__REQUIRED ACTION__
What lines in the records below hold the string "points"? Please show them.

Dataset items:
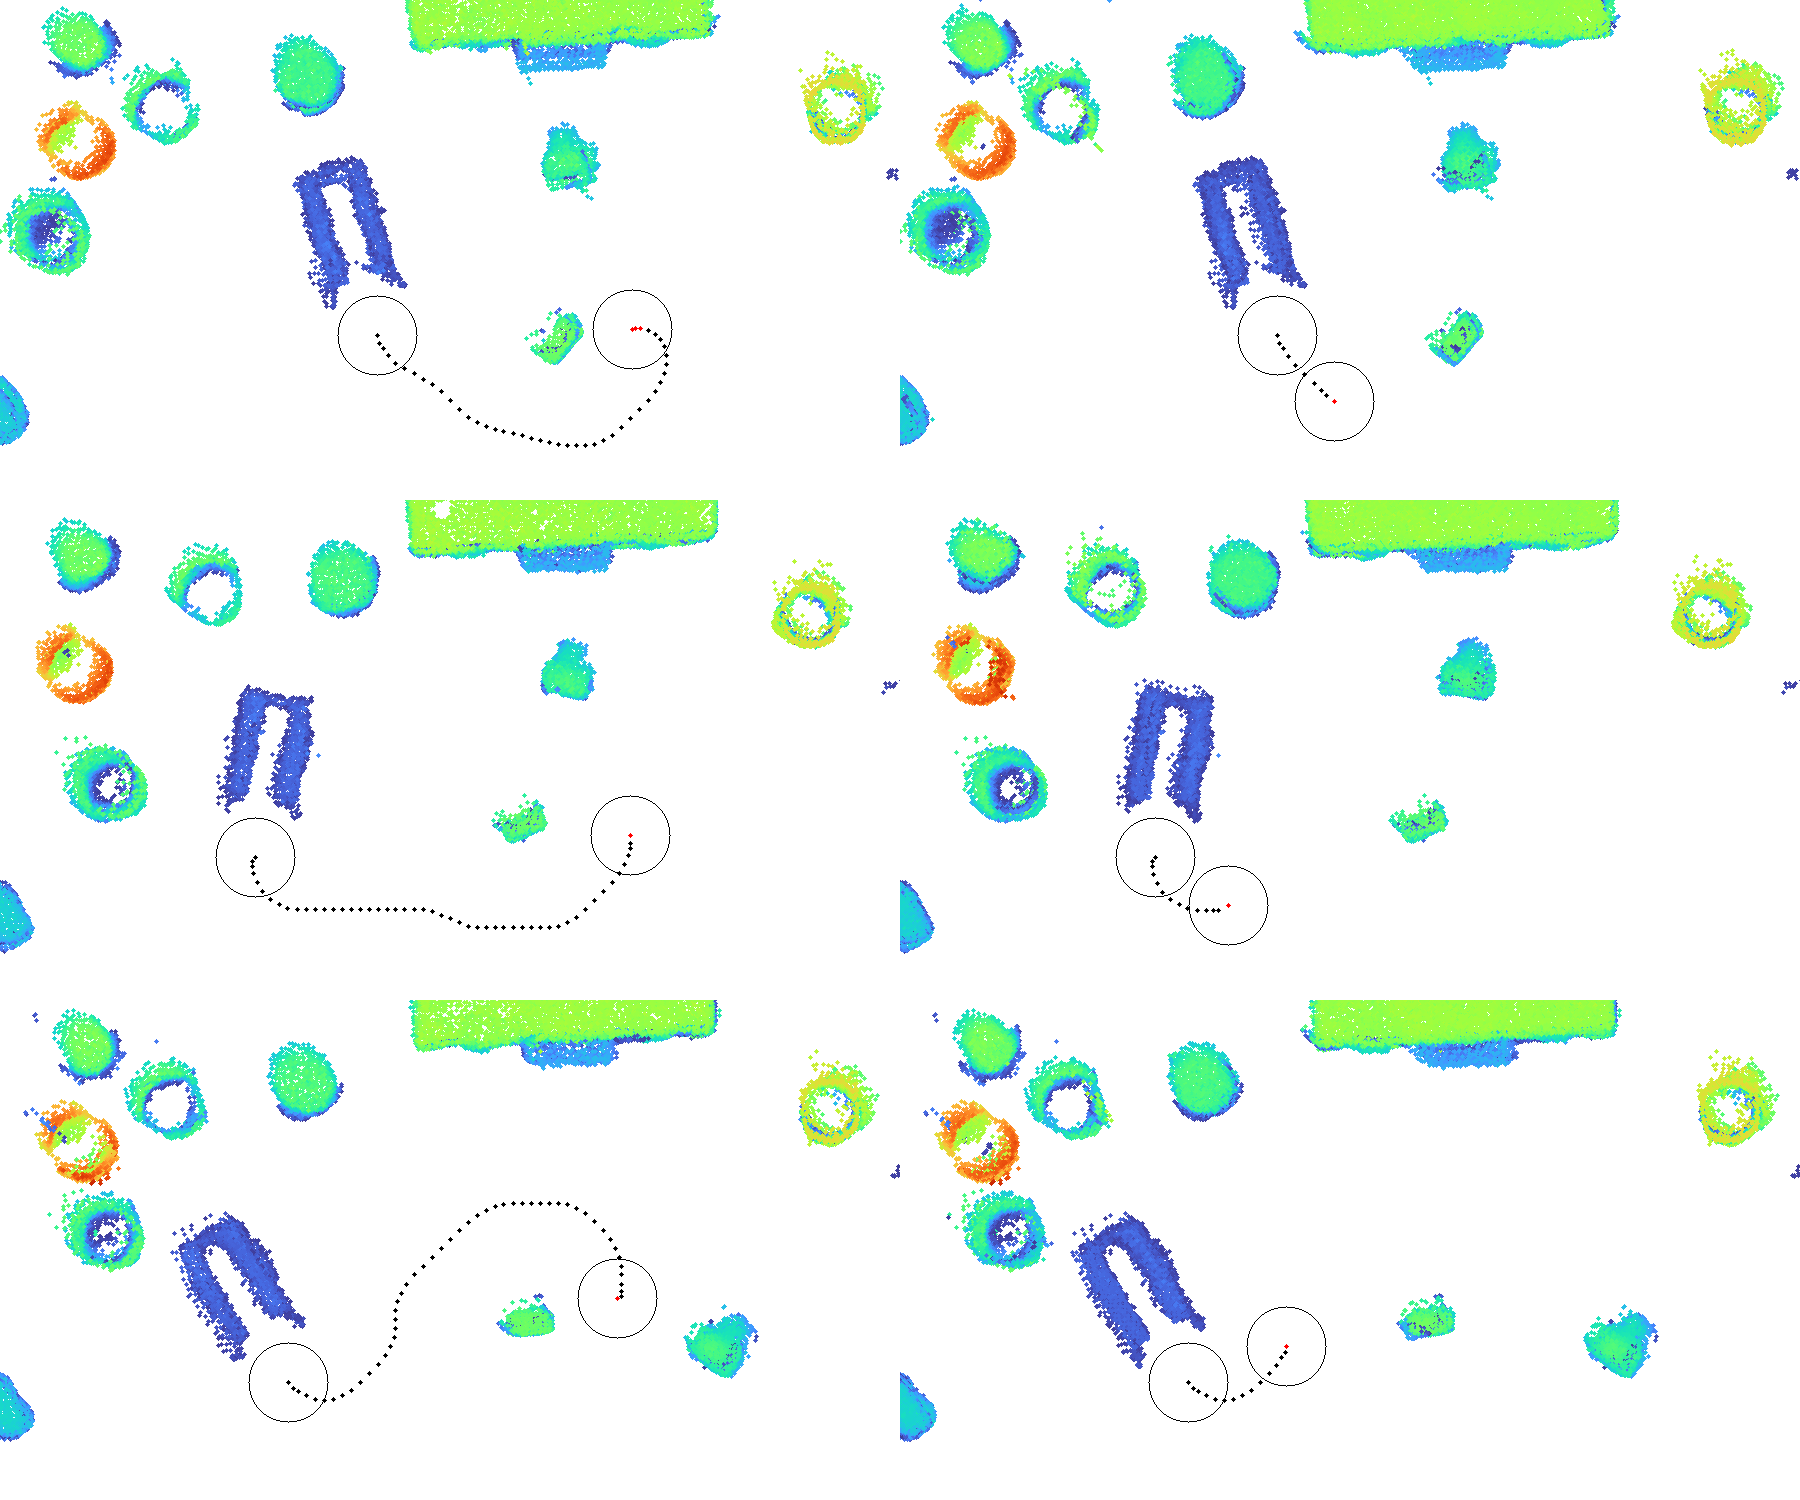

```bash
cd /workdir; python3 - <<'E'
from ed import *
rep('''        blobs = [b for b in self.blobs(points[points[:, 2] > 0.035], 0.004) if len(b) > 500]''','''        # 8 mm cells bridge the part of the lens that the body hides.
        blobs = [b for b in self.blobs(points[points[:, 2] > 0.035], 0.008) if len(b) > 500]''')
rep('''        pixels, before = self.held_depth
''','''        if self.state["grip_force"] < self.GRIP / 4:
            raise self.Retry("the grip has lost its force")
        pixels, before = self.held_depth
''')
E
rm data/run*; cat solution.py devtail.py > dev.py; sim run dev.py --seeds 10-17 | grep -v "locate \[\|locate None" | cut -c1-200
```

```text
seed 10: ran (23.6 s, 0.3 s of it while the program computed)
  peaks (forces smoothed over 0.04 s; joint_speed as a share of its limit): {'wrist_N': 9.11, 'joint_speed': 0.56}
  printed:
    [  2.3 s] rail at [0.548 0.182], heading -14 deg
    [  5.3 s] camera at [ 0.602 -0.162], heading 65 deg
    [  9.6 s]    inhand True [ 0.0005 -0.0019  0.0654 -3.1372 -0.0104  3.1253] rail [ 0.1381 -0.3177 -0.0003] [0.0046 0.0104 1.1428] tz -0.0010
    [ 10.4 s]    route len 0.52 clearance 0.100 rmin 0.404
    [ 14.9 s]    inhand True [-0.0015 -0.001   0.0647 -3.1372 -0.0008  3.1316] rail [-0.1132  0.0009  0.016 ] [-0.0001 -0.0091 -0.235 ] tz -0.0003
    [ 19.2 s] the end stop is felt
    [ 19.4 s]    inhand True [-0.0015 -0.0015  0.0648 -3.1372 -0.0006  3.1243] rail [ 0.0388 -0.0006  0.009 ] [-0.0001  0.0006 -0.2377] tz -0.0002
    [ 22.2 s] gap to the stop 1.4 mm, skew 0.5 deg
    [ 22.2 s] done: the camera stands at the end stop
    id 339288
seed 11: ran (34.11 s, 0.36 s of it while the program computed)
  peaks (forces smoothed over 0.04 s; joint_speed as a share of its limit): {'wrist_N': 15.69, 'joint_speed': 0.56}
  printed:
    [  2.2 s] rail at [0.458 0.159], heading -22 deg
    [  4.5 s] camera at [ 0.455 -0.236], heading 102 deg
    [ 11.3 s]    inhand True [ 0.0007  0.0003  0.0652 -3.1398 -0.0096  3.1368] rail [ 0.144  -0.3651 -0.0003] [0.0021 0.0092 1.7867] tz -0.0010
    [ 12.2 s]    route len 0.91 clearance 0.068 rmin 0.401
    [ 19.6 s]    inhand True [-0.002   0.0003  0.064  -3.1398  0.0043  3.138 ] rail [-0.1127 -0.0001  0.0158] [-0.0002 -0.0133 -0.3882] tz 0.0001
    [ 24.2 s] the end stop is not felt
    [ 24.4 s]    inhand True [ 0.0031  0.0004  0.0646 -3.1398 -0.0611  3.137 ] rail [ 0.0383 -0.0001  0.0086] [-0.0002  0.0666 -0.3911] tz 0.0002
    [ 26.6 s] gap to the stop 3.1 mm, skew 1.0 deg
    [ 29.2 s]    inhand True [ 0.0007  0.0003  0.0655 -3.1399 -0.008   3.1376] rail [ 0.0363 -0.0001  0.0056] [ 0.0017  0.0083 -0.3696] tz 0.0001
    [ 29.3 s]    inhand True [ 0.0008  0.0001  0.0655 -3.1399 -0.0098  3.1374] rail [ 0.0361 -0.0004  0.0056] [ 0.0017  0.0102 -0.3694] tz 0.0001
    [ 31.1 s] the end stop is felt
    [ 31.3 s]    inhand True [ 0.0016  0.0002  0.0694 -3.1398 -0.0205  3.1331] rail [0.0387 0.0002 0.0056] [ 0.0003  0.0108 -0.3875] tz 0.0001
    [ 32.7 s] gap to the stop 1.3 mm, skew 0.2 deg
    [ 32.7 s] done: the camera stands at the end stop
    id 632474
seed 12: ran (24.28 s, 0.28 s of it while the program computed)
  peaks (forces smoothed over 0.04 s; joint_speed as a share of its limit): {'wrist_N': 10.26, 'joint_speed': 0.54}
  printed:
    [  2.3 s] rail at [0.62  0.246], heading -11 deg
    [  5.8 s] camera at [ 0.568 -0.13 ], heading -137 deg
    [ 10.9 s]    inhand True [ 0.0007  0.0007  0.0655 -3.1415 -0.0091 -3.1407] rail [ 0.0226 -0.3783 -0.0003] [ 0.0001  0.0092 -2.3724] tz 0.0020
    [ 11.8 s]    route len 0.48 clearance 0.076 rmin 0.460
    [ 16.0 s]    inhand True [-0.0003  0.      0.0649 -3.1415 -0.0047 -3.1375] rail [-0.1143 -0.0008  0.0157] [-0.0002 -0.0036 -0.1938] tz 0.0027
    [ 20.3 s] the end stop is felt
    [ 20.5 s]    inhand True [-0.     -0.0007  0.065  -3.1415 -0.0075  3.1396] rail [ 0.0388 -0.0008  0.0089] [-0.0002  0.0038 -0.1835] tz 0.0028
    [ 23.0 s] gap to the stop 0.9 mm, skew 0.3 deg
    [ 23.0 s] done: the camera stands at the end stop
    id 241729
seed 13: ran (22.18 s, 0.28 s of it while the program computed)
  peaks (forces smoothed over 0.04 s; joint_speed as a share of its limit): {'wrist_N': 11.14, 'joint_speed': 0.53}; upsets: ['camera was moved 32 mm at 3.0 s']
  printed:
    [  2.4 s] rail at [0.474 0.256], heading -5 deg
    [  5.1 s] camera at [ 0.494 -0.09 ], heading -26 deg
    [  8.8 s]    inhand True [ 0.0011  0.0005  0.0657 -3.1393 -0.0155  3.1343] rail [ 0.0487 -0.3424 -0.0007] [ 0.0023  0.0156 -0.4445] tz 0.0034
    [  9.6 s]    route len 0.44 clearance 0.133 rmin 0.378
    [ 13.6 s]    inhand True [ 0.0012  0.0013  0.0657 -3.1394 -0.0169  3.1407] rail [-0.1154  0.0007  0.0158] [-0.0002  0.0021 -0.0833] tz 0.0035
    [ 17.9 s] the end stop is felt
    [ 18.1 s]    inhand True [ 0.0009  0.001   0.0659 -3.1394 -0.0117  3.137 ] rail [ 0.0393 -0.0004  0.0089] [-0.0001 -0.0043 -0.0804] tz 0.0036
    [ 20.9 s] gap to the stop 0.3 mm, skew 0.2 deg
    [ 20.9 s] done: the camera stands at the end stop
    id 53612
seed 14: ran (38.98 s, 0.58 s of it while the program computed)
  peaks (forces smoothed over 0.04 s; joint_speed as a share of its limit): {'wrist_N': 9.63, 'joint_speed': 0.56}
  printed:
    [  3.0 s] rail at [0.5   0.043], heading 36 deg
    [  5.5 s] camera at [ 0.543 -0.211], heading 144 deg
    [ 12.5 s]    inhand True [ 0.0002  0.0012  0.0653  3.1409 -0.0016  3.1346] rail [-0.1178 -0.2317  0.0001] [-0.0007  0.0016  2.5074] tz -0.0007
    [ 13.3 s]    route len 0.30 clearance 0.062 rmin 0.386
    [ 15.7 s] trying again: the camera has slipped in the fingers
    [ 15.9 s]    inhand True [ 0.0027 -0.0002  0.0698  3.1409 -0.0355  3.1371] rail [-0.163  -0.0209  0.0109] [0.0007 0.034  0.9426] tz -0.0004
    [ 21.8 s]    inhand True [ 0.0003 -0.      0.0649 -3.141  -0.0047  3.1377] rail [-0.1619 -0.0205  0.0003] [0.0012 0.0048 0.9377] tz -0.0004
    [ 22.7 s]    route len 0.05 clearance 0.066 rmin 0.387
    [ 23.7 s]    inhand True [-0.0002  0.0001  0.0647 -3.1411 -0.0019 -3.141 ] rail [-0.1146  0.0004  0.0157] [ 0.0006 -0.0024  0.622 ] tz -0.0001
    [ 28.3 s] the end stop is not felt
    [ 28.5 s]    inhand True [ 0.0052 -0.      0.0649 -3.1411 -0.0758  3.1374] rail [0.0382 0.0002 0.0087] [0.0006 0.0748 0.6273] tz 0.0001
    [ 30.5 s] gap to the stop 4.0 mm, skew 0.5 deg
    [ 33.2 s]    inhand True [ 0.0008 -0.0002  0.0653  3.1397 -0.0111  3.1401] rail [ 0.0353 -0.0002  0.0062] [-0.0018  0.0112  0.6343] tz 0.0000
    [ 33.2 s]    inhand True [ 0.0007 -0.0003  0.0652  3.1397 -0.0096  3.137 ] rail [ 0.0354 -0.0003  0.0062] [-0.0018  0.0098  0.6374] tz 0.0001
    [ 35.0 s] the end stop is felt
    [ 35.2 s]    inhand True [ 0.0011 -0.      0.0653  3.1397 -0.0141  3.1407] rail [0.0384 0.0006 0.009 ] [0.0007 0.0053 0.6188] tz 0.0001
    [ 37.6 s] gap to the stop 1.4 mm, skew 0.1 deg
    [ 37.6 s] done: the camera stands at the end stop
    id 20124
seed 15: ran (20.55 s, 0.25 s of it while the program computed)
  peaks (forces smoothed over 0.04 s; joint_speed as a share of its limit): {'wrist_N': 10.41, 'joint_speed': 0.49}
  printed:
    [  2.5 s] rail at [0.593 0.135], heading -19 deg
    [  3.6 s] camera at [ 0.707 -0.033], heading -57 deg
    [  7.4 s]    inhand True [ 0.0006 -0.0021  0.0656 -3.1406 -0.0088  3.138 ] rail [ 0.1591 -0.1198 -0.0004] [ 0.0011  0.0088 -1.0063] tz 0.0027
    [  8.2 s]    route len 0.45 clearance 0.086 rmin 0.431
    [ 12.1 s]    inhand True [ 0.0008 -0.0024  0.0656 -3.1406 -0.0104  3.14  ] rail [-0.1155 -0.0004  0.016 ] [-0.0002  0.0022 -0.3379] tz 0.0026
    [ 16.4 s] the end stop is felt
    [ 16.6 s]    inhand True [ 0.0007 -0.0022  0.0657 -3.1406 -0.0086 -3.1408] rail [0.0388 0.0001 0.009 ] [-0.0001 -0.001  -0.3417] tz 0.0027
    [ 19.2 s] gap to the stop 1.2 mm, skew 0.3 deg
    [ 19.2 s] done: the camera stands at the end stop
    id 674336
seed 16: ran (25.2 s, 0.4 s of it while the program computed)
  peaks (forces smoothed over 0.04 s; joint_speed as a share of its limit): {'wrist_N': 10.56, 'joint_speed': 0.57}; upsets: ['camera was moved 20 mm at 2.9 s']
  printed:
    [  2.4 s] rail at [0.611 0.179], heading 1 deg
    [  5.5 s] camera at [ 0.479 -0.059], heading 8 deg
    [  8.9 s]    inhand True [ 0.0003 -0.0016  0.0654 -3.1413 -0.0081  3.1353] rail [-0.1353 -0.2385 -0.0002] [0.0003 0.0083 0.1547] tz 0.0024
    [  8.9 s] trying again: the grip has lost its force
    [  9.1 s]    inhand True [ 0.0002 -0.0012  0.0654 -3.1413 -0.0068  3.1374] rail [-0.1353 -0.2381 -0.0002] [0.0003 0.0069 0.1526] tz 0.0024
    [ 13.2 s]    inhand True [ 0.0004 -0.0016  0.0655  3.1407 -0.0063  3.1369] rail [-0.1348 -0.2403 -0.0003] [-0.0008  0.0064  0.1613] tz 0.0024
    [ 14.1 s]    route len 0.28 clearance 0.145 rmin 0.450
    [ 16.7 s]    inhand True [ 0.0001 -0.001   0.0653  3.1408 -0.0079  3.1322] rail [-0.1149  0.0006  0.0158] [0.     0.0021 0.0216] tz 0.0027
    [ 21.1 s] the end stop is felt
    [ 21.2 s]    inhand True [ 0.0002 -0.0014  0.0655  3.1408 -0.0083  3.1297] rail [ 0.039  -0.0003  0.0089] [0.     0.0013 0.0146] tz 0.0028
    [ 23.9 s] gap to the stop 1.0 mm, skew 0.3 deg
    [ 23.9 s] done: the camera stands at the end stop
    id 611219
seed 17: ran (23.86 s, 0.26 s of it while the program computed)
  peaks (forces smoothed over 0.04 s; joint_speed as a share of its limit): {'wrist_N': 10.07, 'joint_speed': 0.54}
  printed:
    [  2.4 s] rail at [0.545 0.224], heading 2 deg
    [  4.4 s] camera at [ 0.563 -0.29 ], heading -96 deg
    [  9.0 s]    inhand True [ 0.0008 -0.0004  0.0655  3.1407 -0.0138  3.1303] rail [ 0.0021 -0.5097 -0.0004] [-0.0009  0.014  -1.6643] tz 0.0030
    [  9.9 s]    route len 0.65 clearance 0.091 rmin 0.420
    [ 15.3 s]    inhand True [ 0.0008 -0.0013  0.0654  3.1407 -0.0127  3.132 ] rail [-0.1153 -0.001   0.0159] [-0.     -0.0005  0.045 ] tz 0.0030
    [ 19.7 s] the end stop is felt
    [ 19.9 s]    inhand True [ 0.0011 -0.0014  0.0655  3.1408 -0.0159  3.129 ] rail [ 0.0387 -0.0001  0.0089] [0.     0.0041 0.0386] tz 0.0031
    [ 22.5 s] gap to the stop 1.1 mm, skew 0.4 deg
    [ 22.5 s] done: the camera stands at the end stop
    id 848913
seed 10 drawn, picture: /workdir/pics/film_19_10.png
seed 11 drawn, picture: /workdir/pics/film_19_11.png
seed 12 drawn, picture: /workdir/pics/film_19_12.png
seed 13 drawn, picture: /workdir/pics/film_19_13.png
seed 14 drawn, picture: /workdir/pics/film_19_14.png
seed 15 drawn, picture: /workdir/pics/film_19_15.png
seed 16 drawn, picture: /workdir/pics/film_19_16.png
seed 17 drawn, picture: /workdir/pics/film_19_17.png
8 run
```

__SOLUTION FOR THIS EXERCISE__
rep('''        blobs = [b for b in self.blobs(points[points[:, 2] > 0.035], 0.004) if len(b) > 500]''','''        # 8 mm cells bridge the part of the lens that the body hides.
        blobs = [b for b in self.blobs(points[points[:, 2] > 0.035], 0.008) if len(b) > 500]''')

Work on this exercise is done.